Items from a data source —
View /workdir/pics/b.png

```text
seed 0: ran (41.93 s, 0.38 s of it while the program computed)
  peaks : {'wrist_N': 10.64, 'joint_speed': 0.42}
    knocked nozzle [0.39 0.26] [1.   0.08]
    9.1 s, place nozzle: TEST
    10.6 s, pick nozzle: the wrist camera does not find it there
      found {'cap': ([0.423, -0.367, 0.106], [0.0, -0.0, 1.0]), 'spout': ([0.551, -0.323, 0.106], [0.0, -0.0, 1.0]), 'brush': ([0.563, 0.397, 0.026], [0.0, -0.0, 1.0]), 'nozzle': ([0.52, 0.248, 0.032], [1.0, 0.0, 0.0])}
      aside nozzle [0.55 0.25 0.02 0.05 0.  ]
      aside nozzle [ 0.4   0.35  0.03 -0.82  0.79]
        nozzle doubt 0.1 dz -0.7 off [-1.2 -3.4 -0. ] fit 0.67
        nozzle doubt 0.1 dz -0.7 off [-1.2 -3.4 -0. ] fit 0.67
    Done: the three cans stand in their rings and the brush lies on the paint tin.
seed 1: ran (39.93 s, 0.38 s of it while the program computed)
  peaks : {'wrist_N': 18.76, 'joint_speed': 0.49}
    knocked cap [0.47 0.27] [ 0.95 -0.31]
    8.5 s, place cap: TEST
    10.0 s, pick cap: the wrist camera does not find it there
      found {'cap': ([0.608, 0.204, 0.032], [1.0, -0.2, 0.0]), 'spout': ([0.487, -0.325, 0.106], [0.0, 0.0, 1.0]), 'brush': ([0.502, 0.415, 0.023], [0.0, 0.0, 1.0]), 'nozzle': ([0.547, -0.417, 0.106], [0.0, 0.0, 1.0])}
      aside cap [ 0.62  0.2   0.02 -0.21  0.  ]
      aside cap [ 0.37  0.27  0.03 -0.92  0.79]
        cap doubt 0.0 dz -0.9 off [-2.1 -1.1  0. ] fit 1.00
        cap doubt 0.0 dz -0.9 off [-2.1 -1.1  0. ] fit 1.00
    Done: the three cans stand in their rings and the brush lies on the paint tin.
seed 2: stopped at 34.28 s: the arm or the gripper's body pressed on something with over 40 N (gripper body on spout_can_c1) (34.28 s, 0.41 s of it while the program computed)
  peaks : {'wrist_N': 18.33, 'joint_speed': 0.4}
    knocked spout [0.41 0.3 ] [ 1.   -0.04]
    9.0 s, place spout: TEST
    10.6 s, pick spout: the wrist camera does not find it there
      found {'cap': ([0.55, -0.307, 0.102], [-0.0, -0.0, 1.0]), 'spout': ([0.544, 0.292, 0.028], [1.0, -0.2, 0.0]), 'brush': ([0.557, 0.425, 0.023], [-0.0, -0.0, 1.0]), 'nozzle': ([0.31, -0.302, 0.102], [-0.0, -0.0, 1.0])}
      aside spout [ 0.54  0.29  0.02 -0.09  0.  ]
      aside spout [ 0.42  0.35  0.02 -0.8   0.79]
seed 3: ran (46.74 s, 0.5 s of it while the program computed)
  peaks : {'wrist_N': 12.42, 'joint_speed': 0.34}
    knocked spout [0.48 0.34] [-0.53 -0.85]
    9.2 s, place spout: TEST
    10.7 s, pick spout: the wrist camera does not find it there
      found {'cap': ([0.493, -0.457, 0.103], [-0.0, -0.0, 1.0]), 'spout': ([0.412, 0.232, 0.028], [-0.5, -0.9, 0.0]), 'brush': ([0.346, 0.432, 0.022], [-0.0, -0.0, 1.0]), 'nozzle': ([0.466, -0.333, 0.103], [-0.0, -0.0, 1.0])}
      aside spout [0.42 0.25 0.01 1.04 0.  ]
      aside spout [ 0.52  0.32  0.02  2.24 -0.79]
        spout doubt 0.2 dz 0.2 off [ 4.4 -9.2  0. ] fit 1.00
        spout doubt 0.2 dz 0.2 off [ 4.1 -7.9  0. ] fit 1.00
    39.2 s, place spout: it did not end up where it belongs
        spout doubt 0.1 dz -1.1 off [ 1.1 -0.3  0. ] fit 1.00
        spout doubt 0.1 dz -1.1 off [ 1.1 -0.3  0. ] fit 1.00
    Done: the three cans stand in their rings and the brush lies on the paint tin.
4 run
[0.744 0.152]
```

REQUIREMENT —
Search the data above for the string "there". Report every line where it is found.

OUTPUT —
    10.6 s, pick nozzle: the wrist camera does not find it there
    10.0 s, pick cap: the wrist camera does not find it there
    10.6 s, pick spout: the wrist camera does not find it there
    10.7 s, pick spout: the wrist camera does not find it there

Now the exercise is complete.